SDWG Computing Projects

The Societal Dimensions Working Group (SDWG) has an open proposal process for computing projects that use the Community Earth System Model (CESM) and NCAR’s Cheyenne and Yellowstone supercomputers to carry out work related to the working group. Below are the seven current projects for 2016-2018, or you may view past projects from 2014-2016.
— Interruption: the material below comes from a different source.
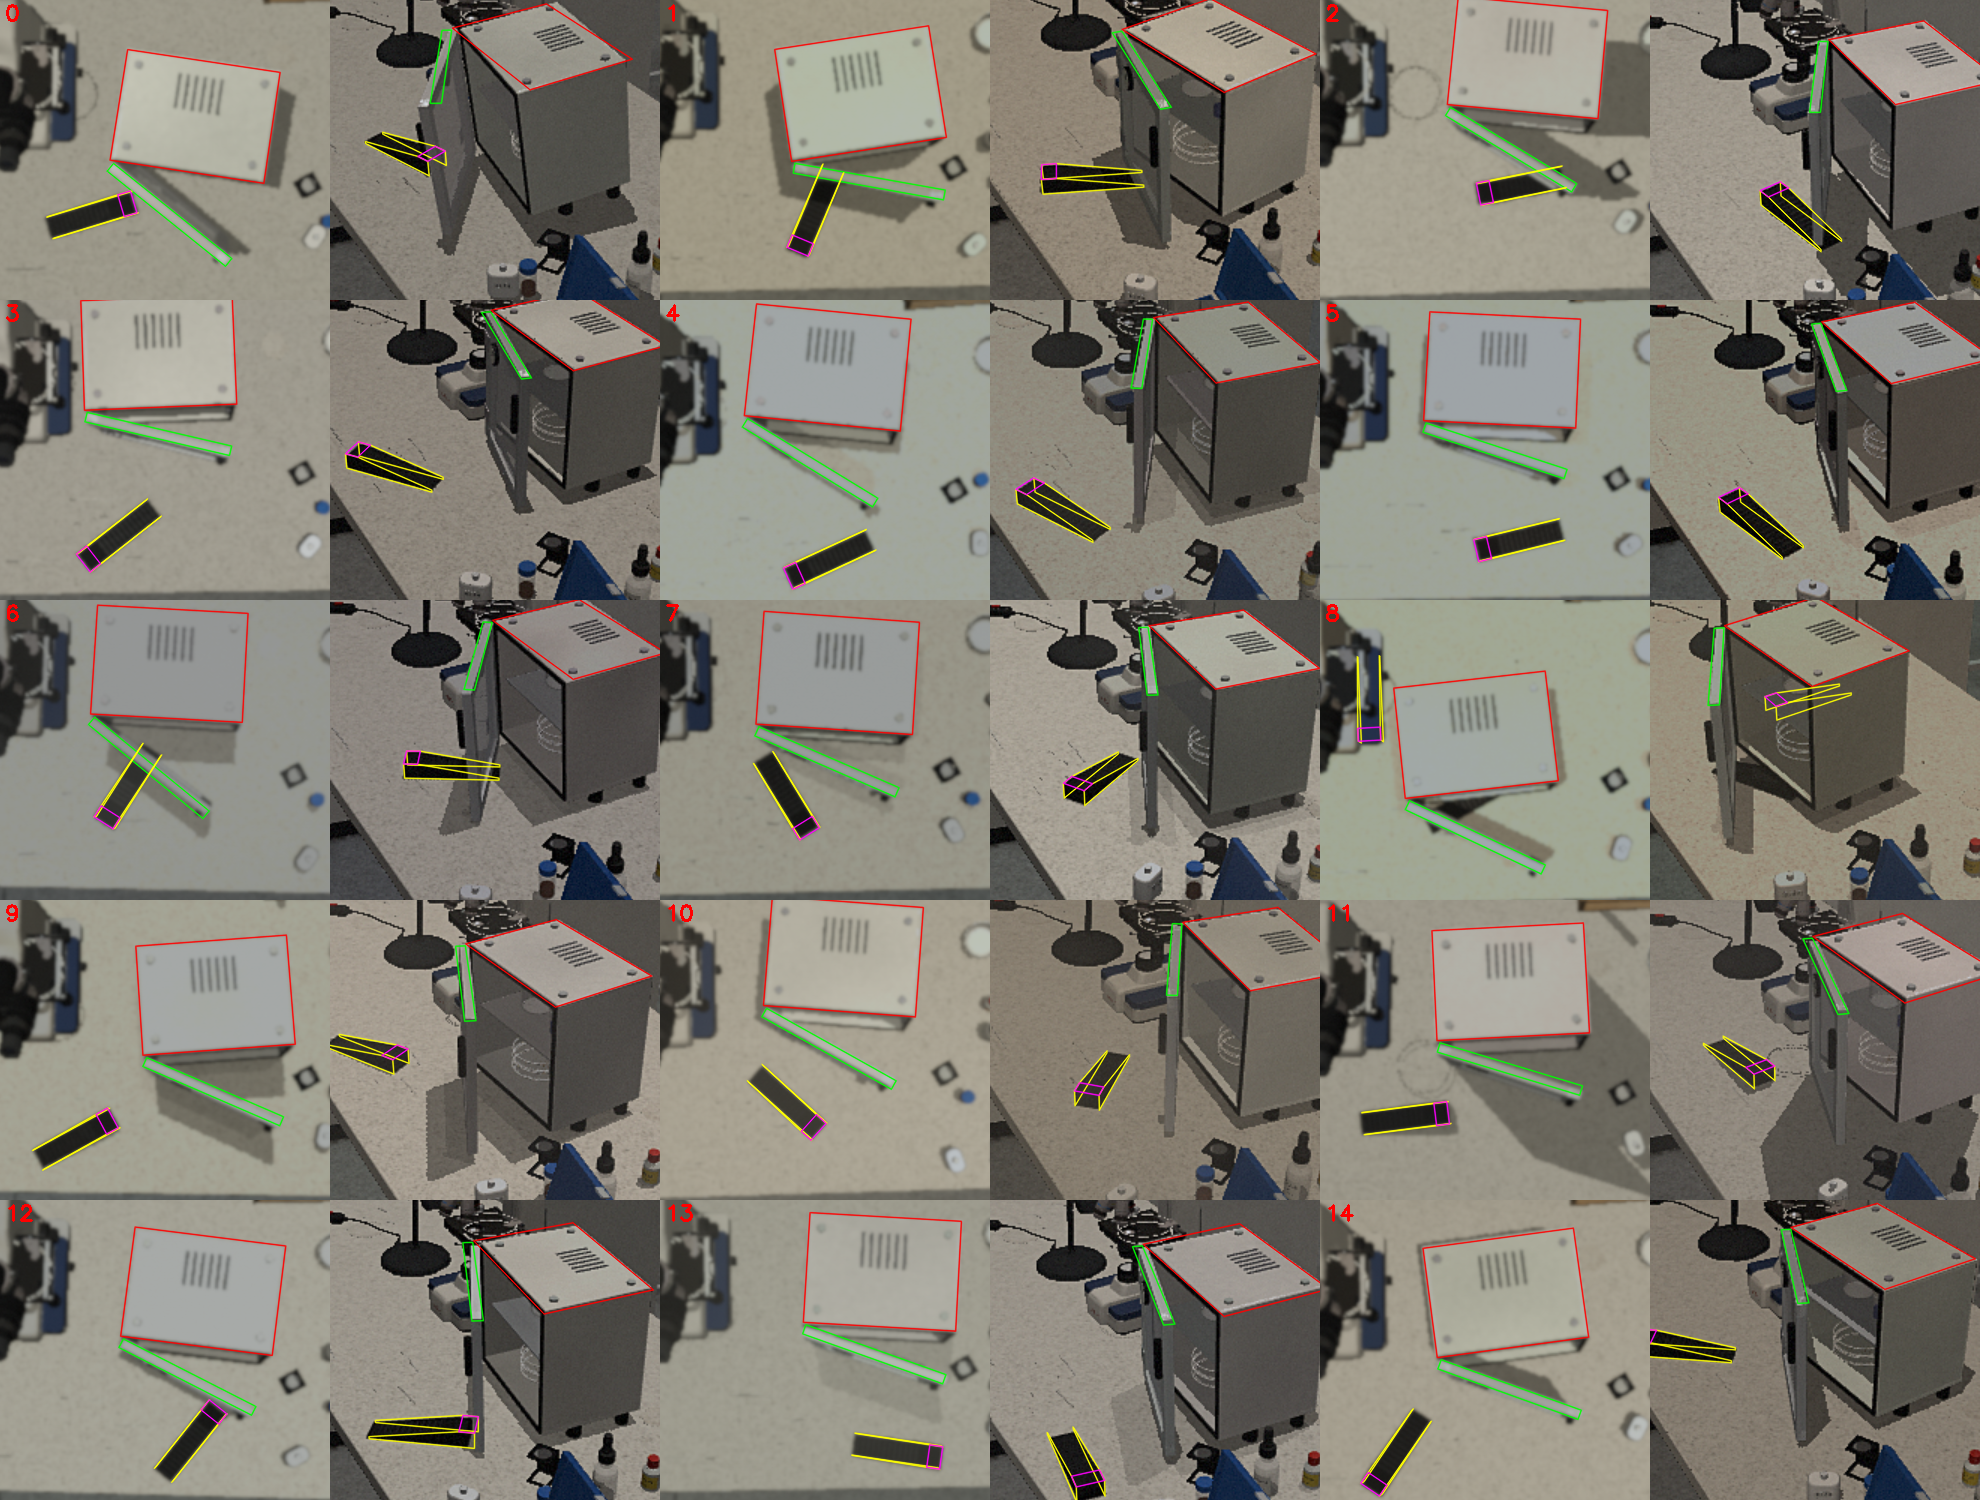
Current SDWG Computing Projects

Idealized CESM simulations for Human and Earth System Model investigations in THESIS and applied projects

PI contact: Peter Lawrence
This computing project will build on Toolbox for Human-Earth System Integration and Scaling (THESIS) work that was supported during the 2014-2016 SDWG computing cycle, by further developing THESIS tools and their application for crop yields, urban areas, and forestry. Simulations will also support participation in Phase 2 of the Agricultural Model Intercomparison and Improvement Project (AgMIP) to evaluate yield responses to future scenarios of climate change and management.  
 

The influence of initial land cover state on terrestrial feedbacks and anthropogenic emissions in the integrated Earth System Model

PI contact: Alan Di Vittorio
This computing project will build on integrated Earth System Model (iESM) work that was supported during the 2014-2016 SDWG computing cycle, by extending the simulations into the 21st century. These simulations investigate the sensitivity of carbon dynamics, climate, and feedbacks onto the human system of uncertainty in historical land cover. The results of this experiment have implications for the Land Use Model Intercomparison Project (LUMIP) and the Coupled Model Intercomparison Project (CMIP). 
 

Investigating Gross versus Net Land Cover Change in CESM 2/CLM5 as part of the LUMIP/CMIP6 Tier 2 simulations

PI contact: Peter Lawrence
This project will investigate the global and regional effects of gross versus net land use and land cover change (LULCC) transitions on climate and the carbon cycle in the Community Land Model version 5 (CLM5) and the Community Earth System Model version 2 (CESM2). The simulations involved will be particularly important as an extension to the LUMIP and Scenario Model Intercomparison Project (ScenarioMIP) projects in CMIP6. 
 

Impacts of global land use decisions on climate, ecosystems, and human well-being

PI contact: Deborah Lawrence
This project will test the effect of alternative global land futures—increasing forest cover, decreasing forest cover, and increasing biofuels—on climate, ecosystems, and the services they provide, at both the global scale and at a focal region in East Africa. Ultimately, it aims to understand the extent to which land-based mitigation through expanding forest cover can offset fossil-fuel driven climate change through biogeophysical and biogeochemical processes. 
 

Impacts in a 1.5 C scenario with mixed mitigation and geoengineering

PI contact: Simone Tilmes
This project will evaluate a range of physical climate outcomes, as well as crop yields, when a forcing pathway aimed at limiting global mean temperature change to 1.5 C by 2100 is achieved through a combined emissions reduction/geoengineering strategy, and compare them to those occurring under the same forcing pathway achieved through emissions reduction only. Investigating the consequences for this particular scenario is of special interest given the Paris Agreement’s long-term goal of limiting warming to well below 2 C and possibly to 1.5 C. These scenarios may also be used to contribute to a special report produced by the Intergovernmental Panel on Climate Change (IPCC).  
 

Assessing future climate change impact on crop yield in the Americas

PI contact: Guiling Wang
This project will assess the effect of climate change on crop yield in the Americas, using multiple regional climate model simulations to force CLM5. In particular, the project will contrast the effect of using boundary conditions from six individual general circulation model (GCM) simulations in the regional climate model with using an ensemble mean climate as a boundary condition. The simulations will test whether a single regional climate simulation, forced with the ensemble mean, can capture mean climate and provide a realistic magnitude of interannual variability. If successful, the proposed method would reduce the number of simulations required in future impacts studies.  
 

ScenarioMIP simulations

PI contact: Susan Bates
This project, in combination with a similar project in the Climate Variability and Change Working Group (CVCWG), will complete the ScenarioMIP Tier 2 simulations (O’Neill et al., 2016). The ScenarioMIP Tier 2 simulations explore the effect of different emissions, land cover scenarios on future climate. In particular, Tier 2 adds simulations with radiative forcings of 6.0 W/m2, 3.4 W/m2, 1.9 W/m2, as well as an overshoot scenario that branches from the 8.5 W/m2 scenario and reaches 3.4 W/m2 in 2100. Such radiative forcing pathways are important as they fill gaps between existing scenarios and the new ScenarioMIP Tier 1 simulations.